ユキカゼ 二

 ユキの部屋を出て、ターミナルを目指す。コロニーの廊下に僕の足音が響く。すれ違う人たちは忙しそうだ。月面のコロニーは三ヶ所あり、それぞれに研究地区と居住地区がある。それから僕たちが学んだ学校もある。三つのコロニーを結ぶのがターミナルだ。定期的に物資や人が宇宙船に乗って星の間を移動する。宇宙船には様々な種類があるが、僕たち星間飛行士の船が一番小さい。速達の貨物だけを運搬するからだ。

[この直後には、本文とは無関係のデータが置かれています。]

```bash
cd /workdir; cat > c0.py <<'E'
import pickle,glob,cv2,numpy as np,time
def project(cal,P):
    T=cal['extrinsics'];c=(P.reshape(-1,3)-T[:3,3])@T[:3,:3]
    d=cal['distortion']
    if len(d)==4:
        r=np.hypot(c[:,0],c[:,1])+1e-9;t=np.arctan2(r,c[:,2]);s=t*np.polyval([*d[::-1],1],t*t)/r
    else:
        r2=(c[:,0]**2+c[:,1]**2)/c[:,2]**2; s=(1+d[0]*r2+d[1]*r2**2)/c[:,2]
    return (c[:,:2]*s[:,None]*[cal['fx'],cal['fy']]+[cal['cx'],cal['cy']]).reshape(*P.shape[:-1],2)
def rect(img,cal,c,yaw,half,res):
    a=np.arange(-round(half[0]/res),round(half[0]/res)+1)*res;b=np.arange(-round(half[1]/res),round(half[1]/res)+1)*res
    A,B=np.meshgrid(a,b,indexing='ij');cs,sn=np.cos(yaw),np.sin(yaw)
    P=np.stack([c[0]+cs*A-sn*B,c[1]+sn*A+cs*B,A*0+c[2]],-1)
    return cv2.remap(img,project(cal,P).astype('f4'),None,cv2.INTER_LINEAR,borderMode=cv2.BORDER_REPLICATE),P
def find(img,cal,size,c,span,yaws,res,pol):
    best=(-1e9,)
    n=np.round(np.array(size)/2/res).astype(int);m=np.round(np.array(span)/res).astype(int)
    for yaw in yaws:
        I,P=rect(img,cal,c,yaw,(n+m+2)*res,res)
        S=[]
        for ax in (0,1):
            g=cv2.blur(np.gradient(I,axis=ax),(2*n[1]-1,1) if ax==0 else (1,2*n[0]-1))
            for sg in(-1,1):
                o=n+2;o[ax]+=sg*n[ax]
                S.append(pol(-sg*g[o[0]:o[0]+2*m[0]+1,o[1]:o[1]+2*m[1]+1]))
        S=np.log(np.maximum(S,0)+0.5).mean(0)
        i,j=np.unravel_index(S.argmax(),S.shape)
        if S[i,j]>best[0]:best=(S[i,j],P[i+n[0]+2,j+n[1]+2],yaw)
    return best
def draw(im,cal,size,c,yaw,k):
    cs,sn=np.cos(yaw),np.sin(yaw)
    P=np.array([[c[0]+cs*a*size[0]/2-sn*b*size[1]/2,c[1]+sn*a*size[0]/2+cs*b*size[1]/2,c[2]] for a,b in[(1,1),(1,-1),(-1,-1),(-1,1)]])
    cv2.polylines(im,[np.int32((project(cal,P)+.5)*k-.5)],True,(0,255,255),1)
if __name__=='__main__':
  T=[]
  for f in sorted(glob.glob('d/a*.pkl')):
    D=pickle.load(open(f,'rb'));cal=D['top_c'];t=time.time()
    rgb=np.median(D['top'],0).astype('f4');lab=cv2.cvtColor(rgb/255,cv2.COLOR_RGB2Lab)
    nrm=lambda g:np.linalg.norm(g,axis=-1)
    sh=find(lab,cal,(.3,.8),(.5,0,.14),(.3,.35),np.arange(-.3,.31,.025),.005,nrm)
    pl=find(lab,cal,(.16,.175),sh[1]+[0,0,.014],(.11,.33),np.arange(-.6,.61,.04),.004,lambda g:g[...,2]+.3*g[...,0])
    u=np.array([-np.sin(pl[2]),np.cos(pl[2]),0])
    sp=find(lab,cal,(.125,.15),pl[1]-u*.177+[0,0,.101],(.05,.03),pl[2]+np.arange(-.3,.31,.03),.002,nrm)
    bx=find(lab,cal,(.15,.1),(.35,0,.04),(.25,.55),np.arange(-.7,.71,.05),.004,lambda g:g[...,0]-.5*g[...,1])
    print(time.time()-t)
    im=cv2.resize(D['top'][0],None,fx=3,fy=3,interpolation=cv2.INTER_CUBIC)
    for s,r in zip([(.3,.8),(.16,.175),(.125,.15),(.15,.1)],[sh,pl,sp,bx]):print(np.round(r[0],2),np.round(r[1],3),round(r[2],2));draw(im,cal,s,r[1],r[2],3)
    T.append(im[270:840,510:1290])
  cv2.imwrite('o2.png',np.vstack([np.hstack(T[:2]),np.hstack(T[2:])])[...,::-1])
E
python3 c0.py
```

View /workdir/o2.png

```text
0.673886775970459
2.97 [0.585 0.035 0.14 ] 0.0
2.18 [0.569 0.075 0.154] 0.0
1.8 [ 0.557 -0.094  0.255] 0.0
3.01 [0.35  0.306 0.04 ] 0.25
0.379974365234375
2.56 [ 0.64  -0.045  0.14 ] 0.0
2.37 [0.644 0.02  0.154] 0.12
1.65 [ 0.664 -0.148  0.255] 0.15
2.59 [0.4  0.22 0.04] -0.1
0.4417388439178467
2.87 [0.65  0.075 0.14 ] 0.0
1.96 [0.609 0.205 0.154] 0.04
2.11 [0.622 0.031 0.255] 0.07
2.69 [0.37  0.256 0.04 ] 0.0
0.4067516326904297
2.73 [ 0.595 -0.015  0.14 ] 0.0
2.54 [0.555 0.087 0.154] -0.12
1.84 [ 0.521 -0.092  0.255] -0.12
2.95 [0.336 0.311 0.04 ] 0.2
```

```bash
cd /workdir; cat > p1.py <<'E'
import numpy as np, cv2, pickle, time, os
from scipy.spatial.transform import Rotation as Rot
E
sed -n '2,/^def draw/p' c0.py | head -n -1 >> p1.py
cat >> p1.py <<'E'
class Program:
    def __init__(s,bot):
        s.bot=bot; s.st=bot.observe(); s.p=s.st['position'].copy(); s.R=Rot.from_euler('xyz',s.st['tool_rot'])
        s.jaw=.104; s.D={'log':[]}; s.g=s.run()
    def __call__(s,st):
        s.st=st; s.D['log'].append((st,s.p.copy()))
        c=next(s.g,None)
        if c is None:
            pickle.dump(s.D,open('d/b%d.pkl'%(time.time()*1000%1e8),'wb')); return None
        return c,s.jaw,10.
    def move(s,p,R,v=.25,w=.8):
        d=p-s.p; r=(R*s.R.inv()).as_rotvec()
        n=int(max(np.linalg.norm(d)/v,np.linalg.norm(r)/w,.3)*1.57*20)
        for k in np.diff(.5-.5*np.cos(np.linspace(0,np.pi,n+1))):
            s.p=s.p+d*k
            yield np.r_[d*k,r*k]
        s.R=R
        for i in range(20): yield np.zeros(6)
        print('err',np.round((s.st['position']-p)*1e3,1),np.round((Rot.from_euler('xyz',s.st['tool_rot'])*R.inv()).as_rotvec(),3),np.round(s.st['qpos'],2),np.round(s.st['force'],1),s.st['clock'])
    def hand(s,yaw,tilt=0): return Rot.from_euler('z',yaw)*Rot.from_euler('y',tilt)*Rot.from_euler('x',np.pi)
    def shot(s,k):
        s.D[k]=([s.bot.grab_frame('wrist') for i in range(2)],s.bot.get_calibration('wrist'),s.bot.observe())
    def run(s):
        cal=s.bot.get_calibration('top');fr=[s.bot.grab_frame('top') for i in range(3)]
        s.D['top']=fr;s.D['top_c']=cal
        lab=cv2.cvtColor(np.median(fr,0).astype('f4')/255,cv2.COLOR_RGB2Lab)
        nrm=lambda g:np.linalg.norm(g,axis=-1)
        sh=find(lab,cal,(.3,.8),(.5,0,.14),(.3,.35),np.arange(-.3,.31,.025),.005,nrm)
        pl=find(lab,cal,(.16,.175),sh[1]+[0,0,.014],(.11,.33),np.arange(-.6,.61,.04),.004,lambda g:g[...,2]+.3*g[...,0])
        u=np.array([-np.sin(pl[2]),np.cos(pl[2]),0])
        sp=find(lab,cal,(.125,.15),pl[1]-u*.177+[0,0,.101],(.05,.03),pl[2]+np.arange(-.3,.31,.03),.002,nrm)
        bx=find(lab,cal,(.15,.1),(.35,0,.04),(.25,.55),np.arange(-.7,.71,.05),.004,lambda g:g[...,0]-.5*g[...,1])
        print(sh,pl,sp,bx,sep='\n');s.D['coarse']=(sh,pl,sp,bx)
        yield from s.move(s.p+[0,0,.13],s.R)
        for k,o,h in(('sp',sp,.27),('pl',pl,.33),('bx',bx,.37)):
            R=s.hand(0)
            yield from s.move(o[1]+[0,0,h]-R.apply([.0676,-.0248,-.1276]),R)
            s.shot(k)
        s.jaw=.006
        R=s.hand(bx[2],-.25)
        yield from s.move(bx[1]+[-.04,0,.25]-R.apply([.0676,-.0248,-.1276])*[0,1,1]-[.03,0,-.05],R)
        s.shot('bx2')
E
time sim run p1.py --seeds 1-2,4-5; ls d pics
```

 ターミナルはいつも荷物で溢れかえっている。月で生産された食料、火星で採掘された鉱石、地球のデータ。そんな積み上げられた物資の間を縫うようにしてシップマスターが動き回っている。地上職は忙しい。物資の運搬や集配をするのも、宇宙船のメンテナンスをするのも、燃料の補給や管制塔から指示を出すのも、すべて地上職の仕事だ。素直に、すごいと思う。

 僕たち飛行職はただ宇宙船で航海するだけだ。決められたルートを、決められた速度で、ただ飛び続けるだけの仕事だ。それなのに、飛行職は、常に一定の人気と敬意を集めている。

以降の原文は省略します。